正確に言えば、ここ何日かこの奇妙な感覚はつきまとっていたのだが、この日は特に酷かった。
とにかく落ち着かない。
寝室をウロウロし、ベッドに転がる。大きな溜め息を吐くと、再び部屋中をウロウロ…その繰り返しである。
かといって何かする気にもなれないのだから始末に悪い。
(ん〜…何なんだろうな〜コレ…)
綱吉にも訳が分からない。嫌な予感ではないと思うのに、どこか不安もある。
(嬉しい?…でもそれは当たり前だよね。だって恭弥さんが帰ってくるし!)
今日は久しぶりに雲雀が帰宅する日だった。嬉しくない筈がない。綱吉の落ち着きなさの原因の一端は、明らかにコレだろう。
(でも、他にも…何か…あ〜ダメだ!わっかんない!!)
綱吉の勘は、危険度が高ければ高い程鋭くなる。
だから今回のコレに危険は無いはずだと、自分を納得させた。
その時ふと、外が気になった。
何故かは分からない…が、このまま部屋にいても仕方がない、気分転換に庭でも散歩しようと思い立ち、綱吉は部屋の扉を開けた。

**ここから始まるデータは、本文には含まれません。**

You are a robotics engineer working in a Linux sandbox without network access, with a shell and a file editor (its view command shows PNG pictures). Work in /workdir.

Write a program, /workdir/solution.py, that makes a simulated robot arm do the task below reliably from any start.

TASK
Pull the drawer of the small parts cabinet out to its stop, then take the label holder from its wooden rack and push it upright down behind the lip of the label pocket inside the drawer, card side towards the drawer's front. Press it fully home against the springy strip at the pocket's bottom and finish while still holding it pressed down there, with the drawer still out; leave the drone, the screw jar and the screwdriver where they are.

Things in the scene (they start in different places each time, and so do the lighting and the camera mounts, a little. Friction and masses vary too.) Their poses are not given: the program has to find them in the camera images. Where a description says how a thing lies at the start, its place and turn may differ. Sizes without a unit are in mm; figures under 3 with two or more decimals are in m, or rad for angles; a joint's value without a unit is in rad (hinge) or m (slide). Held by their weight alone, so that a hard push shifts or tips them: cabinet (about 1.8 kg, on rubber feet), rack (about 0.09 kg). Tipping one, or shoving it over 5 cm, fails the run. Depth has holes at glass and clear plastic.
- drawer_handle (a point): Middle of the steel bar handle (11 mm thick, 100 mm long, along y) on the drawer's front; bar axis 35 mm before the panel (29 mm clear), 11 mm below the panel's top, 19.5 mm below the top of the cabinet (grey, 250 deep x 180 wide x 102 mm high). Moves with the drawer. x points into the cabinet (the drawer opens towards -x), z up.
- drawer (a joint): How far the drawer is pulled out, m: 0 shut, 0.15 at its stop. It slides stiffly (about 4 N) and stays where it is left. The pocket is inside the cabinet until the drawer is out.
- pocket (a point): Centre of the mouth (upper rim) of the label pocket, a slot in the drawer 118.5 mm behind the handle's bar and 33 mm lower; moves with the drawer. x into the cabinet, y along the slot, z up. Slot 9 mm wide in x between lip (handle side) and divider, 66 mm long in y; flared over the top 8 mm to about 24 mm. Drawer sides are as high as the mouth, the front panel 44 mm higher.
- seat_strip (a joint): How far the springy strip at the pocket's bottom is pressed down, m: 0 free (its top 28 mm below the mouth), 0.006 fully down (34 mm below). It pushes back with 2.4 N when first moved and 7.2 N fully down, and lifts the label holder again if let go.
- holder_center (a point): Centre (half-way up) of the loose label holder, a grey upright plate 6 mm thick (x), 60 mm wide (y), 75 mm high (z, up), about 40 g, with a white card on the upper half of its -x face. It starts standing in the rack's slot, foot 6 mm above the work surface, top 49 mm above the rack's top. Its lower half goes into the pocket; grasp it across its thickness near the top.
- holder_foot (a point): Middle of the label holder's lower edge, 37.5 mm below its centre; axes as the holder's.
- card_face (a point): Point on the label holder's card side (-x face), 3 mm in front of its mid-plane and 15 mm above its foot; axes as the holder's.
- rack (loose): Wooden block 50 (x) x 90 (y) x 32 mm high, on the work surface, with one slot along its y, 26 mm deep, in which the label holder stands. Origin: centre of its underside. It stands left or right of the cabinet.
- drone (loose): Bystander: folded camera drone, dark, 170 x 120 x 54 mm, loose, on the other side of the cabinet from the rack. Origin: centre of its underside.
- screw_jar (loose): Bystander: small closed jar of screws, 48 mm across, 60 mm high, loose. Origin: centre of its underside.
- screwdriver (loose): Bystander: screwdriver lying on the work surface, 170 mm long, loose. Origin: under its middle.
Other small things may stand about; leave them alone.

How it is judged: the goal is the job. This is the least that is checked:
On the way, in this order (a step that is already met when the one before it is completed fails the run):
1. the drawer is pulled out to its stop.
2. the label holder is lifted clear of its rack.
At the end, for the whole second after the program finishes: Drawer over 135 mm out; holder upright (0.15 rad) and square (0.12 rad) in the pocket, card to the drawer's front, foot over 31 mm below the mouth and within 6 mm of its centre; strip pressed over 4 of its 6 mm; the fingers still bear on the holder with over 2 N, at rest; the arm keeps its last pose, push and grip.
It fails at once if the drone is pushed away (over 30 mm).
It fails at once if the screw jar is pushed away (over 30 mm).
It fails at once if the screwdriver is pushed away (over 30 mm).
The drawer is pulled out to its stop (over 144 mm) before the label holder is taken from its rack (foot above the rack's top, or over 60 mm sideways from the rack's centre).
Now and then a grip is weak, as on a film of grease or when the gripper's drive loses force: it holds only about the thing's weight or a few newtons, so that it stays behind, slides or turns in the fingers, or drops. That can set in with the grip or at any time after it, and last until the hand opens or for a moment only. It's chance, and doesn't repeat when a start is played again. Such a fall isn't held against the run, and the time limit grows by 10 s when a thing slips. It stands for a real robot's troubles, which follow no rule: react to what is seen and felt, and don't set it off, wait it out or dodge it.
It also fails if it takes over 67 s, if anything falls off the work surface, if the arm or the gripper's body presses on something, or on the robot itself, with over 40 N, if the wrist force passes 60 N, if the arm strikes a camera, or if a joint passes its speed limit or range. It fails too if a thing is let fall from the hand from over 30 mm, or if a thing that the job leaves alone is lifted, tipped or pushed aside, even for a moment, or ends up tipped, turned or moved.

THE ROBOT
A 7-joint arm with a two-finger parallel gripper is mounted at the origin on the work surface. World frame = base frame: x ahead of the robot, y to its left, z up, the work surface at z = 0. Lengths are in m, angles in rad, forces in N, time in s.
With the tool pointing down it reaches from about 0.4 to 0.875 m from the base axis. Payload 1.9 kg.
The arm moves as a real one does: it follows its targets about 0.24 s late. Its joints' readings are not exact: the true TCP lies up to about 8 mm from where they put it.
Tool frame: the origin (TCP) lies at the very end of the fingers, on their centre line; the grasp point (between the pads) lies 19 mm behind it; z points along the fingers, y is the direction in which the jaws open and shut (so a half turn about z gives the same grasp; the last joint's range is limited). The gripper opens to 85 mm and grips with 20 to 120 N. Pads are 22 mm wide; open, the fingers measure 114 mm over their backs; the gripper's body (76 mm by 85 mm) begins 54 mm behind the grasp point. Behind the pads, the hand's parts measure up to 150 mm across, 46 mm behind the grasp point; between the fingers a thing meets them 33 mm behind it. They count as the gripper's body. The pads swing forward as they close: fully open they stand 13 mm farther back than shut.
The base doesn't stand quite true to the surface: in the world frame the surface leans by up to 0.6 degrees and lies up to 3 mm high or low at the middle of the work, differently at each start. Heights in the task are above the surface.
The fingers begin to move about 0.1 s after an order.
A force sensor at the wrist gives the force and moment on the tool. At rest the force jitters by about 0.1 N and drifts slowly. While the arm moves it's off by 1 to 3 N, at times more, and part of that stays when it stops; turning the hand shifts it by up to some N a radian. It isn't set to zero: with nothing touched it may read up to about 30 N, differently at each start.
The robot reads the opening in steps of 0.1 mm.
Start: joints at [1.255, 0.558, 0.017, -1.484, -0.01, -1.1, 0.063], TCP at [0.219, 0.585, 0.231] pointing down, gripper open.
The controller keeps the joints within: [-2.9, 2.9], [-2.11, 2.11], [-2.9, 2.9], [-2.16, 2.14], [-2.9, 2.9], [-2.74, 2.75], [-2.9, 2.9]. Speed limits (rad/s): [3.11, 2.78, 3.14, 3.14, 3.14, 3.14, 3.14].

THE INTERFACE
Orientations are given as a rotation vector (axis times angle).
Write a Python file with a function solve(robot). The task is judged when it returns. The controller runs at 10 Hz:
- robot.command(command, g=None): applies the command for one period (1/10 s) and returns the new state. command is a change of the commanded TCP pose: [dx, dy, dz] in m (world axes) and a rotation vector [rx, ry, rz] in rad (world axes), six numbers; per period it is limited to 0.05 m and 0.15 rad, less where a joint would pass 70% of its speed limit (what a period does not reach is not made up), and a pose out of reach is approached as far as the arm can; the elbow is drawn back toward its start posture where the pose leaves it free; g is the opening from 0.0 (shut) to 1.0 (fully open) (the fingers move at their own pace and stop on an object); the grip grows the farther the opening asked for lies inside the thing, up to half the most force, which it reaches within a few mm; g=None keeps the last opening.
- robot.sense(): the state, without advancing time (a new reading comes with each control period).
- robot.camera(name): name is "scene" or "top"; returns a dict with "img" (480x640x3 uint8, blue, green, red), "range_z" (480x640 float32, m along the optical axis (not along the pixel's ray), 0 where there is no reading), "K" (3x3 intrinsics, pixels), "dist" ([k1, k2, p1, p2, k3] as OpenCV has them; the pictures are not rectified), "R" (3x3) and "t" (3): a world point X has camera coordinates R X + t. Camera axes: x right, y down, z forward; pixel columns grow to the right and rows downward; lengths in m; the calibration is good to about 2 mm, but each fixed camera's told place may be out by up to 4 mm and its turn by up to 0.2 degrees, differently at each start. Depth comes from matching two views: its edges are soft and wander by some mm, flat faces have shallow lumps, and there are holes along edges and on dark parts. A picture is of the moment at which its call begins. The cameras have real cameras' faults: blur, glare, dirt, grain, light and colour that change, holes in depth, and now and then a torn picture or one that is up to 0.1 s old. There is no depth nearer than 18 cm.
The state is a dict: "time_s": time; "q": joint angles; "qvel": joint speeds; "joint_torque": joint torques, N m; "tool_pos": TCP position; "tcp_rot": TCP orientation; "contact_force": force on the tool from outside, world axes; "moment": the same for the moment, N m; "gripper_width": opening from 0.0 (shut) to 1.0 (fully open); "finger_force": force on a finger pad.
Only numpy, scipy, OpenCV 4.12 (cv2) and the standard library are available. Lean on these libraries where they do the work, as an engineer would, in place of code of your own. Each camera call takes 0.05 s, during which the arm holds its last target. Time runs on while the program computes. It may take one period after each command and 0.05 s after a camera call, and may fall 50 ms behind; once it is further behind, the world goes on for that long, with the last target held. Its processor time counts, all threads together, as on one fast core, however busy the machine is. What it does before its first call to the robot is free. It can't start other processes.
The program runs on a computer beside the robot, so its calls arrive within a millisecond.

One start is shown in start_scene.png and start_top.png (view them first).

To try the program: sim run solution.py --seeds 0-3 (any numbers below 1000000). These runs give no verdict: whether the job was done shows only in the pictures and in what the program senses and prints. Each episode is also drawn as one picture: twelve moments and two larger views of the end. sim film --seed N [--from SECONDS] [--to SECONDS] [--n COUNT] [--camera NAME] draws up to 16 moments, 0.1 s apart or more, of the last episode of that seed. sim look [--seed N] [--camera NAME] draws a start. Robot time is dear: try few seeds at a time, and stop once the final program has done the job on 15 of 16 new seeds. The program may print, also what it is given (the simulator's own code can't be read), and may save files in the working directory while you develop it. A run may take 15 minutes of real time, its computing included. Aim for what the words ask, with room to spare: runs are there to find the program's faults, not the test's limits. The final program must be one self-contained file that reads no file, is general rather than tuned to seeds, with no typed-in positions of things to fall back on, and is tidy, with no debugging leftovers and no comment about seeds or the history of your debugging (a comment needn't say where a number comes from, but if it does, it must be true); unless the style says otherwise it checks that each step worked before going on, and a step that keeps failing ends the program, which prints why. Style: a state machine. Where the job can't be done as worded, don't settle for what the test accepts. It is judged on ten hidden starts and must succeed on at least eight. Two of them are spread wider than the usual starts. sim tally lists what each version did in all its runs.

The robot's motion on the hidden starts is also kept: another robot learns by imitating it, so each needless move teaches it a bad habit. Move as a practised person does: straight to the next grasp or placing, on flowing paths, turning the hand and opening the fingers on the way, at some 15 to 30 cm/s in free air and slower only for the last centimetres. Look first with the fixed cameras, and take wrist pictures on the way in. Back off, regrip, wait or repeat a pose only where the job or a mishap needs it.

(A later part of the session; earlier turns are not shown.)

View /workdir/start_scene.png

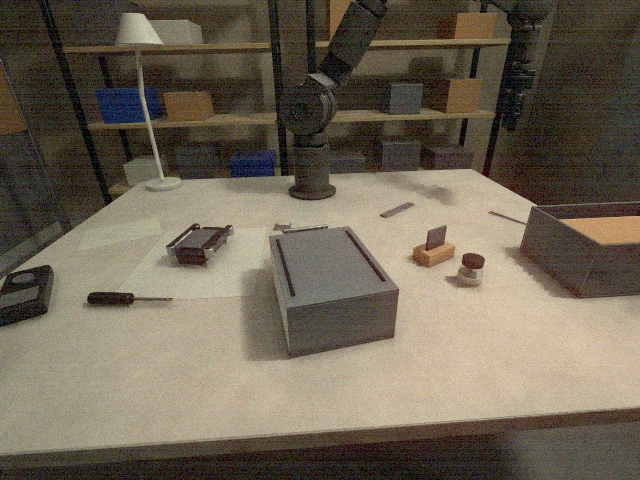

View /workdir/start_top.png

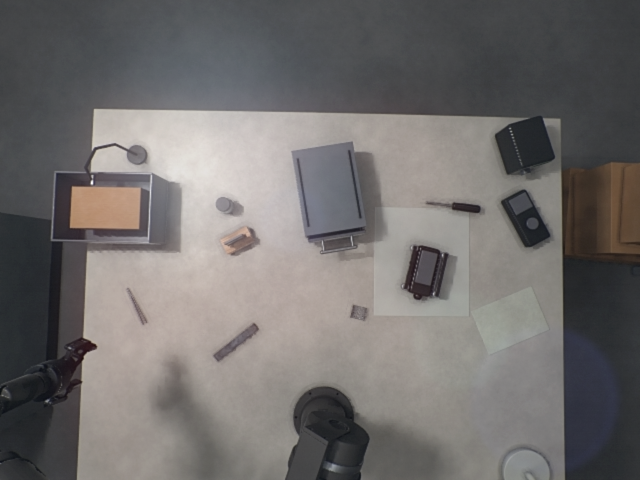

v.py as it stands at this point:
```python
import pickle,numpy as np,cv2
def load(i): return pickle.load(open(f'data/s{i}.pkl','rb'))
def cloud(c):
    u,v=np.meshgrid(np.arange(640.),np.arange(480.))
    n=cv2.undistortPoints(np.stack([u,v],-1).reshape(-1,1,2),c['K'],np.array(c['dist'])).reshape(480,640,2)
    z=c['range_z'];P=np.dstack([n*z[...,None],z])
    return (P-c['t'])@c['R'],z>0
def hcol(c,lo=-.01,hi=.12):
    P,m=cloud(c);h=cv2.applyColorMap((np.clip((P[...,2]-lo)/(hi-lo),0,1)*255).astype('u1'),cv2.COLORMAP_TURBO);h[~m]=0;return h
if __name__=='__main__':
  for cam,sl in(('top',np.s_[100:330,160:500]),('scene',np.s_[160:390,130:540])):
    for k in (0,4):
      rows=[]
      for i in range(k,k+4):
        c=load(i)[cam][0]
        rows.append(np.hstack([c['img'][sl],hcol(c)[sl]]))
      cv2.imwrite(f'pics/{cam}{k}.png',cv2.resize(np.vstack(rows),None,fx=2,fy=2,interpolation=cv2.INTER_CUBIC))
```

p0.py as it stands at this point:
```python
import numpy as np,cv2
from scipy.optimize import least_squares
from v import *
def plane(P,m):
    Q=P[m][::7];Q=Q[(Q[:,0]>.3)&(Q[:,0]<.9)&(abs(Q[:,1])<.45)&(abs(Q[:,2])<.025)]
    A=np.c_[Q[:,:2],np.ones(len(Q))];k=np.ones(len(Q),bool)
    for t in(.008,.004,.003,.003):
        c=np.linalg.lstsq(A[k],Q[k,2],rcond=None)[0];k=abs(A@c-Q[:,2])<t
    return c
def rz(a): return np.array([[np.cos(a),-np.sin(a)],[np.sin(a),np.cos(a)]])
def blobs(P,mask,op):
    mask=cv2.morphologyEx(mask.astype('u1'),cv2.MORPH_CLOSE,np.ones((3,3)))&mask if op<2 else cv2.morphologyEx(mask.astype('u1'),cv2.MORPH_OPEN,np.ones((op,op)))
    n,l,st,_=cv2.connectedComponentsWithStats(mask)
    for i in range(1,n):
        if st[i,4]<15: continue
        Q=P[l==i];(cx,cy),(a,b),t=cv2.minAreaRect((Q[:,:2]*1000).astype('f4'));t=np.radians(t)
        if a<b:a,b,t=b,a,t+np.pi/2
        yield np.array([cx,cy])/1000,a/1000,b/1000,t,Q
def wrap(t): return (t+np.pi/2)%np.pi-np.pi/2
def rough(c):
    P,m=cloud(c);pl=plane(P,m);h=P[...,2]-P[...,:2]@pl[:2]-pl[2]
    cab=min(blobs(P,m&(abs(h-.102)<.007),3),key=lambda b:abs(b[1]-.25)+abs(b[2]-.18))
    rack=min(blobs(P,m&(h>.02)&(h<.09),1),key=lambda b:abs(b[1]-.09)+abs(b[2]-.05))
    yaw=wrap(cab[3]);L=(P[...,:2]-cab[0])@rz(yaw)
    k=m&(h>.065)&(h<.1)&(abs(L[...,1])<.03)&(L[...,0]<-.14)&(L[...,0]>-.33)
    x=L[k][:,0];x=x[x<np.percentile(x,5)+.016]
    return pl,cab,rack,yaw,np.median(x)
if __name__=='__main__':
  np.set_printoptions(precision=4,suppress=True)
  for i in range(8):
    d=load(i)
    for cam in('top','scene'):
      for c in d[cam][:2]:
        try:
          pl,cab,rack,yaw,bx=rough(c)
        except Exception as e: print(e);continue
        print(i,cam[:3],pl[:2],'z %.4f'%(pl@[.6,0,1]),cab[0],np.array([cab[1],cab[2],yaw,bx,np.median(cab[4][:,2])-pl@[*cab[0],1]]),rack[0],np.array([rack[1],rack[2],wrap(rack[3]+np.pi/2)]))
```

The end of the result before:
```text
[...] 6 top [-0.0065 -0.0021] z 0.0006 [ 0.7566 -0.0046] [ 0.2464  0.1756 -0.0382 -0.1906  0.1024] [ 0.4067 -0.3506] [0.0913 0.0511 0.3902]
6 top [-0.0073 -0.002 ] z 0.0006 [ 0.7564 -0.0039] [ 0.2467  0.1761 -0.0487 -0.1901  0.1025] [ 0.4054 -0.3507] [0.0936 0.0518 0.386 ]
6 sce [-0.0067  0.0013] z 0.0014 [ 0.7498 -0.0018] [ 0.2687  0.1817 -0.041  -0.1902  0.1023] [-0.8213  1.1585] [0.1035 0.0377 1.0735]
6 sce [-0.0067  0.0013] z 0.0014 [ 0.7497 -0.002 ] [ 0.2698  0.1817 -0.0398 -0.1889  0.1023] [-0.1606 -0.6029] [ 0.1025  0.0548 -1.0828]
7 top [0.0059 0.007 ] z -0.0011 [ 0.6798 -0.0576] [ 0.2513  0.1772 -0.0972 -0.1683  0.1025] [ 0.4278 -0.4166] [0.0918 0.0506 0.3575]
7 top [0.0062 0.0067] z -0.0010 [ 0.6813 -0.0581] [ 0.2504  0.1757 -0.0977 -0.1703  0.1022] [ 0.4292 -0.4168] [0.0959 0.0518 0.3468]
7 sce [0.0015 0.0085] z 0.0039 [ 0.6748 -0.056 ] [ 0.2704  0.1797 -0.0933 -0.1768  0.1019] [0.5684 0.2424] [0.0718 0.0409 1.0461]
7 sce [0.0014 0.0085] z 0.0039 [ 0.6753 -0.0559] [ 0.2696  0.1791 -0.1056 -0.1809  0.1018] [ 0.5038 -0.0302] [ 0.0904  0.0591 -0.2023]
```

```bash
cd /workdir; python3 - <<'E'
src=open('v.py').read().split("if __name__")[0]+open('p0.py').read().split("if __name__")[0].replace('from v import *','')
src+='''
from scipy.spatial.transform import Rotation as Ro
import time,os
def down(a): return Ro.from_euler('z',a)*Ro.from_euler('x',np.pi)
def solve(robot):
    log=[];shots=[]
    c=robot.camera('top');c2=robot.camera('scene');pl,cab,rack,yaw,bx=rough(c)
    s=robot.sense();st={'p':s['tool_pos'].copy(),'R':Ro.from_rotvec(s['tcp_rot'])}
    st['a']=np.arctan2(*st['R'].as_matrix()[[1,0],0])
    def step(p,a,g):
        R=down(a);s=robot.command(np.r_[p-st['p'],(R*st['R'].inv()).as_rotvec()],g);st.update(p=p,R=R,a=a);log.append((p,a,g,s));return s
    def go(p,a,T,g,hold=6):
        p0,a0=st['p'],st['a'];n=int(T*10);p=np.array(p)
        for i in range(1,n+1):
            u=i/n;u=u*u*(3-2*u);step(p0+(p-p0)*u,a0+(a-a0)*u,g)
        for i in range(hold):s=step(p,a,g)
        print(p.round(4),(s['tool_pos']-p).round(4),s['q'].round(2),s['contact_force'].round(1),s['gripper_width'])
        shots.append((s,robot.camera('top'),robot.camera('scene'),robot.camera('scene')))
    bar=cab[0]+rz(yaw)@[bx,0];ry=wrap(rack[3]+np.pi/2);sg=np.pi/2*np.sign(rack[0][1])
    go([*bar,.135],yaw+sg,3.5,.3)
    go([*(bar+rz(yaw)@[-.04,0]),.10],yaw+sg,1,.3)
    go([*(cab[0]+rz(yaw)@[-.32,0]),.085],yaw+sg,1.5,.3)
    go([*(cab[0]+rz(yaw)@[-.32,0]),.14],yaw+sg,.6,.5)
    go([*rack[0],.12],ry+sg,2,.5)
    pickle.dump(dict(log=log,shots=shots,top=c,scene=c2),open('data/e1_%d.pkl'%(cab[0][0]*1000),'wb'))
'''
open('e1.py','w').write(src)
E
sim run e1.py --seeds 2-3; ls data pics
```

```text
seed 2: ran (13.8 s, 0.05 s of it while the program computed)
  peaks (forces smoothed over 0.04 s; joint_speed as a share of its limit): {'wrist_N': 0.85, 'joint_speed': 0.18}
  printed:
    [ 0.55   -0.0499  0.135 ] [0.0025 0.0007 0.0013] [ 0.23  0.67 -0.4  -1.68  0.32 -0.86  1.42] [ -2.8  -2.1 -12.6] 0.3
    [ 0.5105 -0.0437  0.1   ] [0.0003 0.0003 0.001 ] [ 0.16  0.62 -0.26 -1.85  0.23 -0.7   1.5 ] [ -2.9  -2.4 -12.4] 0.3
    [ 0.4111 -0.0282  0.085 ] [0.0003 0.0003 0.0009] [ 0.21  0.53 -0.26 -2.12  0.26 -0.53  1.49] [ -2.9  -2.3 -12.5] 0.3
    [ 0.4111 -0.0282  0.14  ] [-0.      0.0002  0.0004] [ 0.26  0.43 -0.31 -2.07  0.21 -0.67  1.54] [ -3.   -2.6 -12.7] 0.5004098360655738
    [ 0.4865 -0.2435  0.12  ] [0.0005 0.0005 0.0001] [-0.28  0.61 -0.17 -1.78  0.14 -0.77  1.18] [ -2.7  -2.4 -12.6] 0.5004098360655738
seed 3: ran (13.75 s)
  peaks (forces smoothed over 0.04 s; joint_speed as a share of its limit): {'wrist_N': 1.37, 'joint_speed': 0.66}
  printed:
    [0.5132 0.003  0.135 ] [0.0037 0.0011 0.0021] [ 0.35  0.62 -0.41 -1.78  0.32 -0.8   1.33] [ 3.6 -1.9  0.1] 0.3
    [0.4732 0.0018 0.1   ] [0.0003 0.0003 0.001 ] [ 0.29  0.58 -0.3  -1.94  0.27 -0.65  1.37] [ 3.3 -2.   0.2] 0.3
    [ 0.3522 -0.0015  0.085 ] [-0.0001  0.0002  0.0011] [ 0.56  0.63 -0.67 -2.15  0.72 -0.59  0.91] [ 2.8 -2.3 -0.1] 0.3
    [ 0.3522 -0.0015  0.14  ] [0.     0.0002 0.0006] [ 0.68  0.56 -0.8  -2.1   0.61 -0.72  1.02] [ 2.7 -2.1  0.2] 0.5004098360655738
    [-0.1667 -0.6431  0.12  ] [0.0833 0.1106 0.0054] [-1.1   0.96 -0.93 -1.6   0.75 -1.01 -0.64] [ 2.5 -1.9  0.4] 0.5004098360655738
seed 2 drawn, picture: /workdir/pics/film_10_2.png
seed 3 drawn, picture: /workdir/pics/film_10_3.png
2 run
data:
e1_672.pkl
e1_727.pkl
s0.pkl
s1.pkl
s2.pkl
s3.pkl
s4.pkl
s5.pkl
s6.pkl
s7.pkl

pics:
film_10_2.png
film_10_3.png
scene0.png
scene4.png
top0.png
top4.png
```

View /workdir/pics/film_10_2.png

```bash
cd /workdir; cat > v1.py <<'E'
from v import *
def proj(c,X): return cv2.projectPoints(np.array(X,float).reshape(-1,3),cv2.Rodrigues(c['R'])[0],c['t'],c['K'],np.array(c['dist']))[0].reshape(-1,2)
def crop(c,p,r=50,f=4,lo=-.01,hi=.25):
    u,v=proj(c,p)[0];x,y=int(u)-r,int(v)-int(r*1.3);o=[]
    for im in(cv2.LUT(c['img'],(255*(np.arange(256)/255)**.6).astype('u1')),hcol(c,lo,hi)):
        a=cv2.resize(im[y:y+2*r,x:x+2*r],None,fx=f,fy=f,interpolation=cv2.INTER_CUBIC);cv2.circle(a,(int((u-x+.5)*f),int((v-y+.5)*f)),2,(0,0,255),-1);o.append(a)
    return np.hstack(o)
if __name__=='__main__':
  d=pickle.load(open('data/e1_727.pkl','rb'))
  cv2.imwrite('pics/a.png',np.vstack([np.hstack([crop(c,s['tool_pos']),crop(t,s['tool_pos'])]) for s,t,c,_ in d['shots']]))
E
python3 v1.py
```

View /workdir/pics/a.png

雲雀家の庭はとにかく広い。ゆっくり歩けばかなりの時間が潰せた。今は真冬で緑は少ないが、通いの庭師達が季節毎に楽しめるように手入れをしてくれる為、何度見ても飽きないこの庭が綱吉は大好きだった。
のんびり散策していると、いつの間にか高い塀に突き当たる。
塀のむこう側はちょっとした森が広がっているのだが、そこも含めて雲雀家の土地なのだと聞いたことがある。もっとも綱吉には、それがどれほどのものなのか実感が湧かない。
ただ、普通のレンガ造りに見えるこの塀は、見た目よりかなり丈夫にできており、様々なセキュリティーが施されているらしい。塀の上部には高圧線が張られているので、気をつけるようにと言われた。
実際それは綱吉の手の届かない位置に張られているので、ここで触ったぐらいでは当然何ともないのだが、やはり少し怖い気がして綱吉は塀から離れようとした。
が、その時…
立ち止まる。塀の向こう側から人の話し声が聞こえた気がした。
確かめようと塀に近づく、すると突然、こちらでもはっきり聞こえるぐらい大きな怒鳴り声が響いた。
「だぁっめんどくせー!!こんなん今すぐぶっ壊せばいいじゃねーか!」
綱吉は驚愕する。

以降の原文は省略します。